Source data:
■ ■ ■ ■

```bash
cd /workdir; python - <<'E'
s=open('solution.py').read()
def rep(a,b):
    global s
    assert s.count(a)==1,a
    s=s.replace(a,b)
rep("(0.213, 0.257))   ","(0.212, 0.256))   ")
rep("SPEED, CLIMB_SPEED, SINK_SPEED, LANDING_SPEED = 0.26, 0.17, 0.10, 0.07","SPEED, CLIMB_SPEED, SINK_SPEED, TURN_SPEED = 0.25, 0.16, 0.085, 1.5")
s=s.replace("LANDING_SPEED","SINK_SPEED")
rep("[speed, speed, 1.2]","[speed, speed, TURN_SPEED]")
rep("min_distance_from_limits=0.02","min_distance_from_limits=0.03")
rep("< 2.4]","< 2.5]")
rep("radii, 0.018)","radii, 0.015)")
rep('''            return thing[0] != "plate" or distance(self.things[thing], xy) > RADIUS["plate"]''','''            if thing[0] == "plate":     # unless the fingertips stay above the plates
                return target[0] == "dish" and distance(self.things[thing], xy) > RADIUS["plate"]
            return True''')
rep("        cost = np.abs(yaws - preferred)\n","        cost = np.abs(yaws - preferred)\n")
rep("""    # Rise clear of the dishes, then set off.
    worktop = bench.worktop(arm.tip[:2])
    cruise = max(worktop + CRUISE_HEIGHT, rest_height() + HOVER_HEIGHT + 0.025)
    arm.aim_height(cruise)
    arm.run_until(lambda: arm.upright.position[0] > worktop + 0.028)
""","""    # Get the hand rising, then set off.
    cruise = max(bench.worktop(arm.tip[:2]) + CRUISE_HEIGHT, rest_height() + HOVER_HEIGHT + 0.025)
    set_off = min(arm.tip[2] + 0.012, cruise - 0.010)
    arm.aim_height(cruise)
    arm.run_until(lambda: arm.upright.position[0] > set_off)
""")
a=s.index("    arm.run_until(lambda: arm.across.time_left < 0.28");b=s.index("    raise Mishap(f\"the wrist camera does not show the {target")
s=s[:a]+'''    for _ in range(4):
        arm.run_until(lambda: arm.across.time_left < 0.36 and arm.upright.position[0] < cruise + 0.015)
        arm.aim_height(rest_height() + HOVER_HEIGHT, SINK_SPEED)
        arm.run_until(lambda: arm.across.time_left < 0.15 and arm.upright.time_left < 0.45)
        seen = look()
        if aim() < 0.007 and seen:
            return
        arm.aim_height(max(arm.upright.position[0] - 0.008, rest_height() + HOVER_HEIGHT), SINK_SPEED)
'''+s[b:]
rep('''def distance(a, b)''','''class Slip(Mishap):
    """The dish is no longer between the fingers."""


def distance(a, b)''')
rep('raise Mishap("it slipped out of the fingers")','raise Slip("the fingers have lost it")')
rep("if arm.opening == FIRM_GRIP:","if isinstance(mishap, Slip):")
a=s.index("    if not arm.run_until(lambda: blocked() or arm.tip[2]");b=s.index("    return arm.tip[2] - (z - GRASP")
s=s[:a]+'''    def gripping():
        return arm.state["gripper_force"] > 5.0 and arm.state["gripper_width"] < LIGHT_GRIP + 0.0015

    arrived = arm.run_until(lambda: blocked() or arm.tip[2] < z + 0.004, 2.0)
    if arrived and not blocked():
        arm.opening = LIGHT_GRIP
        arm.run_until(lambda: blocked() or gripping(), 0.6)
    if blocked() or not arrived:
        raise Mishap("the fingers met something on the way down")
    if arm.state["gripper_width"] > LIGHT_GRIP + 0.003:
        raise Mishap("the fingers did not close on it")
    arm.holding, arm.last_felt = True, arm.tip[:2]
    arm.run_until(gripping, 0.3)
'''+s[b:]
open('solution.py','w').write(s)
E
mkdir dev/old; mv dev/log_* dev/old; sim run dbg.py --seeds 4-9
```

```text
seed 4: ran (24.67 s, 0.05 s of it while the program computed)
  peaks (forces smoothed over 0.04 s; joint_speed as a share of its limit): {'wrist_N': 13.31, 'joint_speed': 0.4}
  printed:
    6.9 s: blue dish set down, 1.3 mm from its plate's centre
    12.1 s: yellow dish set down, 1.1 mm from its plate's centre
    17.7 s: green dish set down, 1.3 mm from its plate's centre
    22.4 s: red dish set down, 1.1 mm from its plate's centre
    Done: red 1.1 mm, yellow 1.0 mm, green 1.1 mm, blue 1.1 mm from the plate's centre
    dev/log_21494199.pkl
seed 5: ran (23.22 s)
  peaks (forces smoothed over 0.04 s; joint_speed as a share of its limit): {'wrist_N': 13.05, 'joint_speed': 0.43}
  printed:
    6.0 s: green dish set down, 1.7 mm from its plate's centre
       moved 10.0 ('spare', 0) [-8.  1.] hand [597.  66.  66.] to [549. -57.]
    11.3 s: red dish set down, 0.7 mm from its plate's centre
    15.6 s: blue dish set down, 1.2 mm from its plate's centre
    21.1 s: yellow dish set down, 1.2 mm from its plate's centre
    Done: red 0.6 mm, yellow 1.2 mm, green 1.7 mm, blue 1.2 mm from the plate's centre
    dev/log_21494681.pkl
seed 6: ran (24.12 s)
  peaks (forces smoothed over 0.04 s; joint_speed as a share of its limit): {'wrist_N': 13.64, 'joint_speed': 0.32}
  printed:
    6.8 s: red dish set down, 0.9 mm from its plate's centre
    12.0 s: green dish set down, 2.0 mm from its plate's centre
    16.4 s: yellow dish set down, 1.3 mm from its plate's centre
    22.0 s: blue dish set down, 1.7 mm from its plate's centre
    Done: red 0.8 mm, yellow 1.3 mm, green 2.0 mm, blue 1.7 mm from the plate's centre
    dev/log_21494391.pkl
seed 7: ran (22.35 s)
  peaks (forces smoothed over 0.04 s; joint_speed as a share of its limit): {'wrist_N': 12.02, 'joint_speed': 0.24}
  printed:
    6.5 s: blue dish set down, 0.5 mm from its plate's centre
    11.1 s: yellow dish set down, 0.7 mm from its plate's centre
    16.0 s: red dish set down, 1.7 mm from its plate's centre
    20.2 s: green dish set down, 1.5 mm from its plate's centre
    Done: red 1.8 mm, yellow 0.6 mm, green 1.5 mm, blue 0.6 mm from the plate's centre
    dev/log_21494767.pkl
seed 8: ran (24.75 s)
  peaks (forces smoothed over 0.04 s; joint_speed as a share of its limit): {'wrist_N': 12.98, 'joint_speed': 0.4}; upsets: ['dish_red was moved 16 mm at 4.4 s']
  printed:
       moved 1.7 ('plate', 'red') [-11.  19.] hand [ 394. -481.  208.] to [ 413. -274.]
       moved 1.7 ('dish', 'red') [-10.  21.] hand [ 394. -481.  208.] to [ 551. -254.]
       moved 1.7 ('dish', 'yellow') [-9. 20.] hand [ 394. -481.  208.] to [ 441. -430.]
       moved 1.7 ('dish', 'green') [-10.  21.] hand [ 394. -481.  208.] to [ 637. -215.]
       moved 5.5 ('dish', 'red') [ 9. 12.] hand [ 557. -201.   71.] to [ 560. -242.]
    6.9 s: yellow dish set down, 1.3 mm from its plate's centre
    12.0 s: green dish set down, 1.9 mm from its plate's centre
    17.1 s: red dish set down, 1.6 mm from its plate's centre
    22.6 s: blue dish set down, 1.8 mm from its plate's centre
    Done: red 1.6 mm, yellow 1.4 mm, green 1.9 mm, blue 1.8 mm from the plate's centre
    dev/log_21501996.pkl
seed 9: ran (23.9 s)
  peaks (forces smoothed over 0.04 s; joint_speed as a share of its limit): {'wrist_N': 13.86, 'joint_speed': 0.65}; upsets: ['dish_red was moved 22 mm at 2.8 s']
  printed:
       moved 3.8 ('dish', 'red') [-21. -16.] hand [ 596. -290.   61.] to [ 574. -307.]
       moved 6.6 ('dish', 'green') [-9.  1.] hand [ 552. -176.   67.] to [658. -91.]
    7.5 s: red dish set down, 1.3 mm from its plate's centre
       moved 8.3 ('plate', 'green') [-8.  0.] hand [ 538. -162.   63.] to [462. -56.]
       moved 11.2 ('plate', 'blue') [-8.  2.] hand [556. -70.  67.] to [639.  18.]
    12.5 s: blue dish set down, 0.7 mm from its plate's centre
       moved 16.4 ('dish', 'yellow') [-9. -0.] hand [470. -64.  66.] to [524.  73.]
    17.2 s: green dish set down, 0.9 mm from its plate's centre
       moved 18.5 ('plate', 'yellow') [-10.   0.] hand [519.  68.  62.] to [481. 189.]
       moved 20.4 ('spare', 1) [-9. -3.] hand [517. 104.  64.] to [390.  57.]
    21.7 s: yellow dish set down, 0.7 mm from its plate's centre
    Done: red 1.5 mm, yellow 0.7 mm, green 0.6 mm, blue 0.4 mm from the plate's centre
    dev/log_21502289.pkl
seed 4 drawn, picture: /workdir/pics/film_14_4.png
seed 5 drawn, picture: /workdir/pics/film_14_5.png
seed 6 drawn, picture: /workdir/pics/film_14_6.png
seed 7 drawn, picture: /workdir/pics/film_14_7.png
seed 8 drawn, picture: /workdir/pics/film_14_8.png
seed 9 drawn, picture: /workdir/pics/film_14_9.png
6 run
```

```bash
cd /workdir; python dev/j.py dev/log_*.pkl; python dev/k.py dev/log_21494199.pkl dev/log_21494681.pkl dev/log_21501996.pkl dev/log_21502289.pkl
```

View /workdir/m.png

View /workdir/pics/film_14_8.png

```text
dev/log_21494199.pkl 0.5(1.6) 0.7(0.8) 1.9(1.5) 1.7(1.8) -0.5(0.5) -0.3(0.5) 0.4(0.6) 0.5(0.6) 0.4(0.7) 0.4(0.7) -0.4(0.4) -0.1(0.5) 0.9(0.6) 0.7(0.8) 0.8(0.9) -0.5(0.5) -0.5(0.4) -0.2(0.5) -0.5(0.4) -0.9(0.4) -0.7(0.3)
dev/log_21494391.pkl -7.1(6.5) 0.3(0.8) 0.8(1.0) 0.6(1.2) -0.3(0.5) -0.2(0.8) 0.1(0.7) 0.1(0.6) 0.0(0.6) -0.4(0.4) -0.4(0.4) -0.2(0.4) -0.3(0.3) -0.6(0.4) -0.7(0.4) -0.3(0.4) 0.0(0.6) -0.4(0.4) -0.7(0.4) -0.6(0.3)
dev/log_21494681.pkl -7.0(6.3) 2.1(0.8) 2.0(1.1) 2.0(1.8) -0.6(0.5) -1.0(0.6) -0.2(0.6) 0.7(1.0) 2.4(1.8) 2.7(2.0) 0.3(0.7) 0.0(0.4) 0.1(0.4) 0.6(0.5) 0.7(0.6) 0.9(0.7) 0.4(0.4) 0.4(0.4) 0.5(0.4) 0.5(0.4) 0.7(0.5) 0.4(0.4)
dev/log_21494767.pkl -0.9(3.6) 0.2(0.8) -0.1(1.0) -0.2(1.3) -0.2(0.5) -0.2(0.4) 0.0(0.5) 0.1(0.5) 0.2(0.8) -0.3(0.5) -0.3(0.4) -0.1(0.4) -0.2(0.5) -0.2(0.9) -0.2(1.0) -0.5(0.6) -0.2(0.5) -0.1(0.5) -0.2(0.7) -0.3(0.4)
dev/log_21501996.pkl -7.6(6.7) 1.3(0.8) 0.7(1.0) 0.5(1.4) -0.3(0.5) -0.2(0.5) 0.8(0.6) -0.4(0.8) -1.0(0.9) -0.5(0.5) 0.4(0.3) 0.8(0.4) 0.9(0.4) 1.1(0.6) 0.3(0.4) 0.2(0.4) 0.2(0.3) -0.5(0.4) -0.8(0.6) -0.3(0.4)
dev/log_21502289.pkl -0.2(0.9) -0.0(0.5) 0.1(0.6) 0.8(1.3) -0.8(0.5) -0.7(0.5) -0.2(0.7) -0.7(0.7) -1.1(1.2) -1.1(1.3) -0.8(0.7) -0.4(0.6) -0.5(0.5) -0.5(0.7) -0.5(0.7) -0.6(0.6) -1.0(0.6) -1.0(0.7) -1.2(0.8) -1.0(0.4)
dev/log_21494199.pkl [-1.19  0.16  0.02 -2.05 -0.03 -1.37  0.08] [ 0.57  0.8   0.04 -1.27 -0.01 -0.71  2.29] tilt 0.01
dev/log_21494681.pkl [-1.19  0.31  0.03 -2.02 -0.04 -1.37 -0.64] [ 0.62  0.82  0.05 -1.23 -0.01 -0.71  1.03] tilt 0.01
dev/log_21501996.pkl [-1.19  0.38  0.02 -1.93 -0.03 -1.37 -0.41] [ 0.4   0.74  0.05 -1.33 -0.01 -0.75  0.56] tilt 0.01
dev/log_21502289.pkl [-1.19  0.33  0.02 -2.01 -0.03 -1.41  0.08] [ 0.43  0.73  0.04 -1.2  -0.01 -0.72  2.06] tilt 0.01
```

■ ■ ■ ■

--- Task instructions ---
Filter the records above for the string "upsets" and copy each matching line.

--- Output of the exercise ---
  peaks (forces smoothed over 0.04 s; joint_speed as a share of its limit): {'wrist_N': 12.98, 'joint_speed': 0.4}; upsets: ['dish_red was moved 16 mm at 4.4 s']
  peaks (forces smoothed over 0.04 s; joint_speed as a share of its limit): {'wrist_N': 13.86, 'joint_speed': 0.65}; upsets: ['dish_red was moved 22 mm at 2.8 s']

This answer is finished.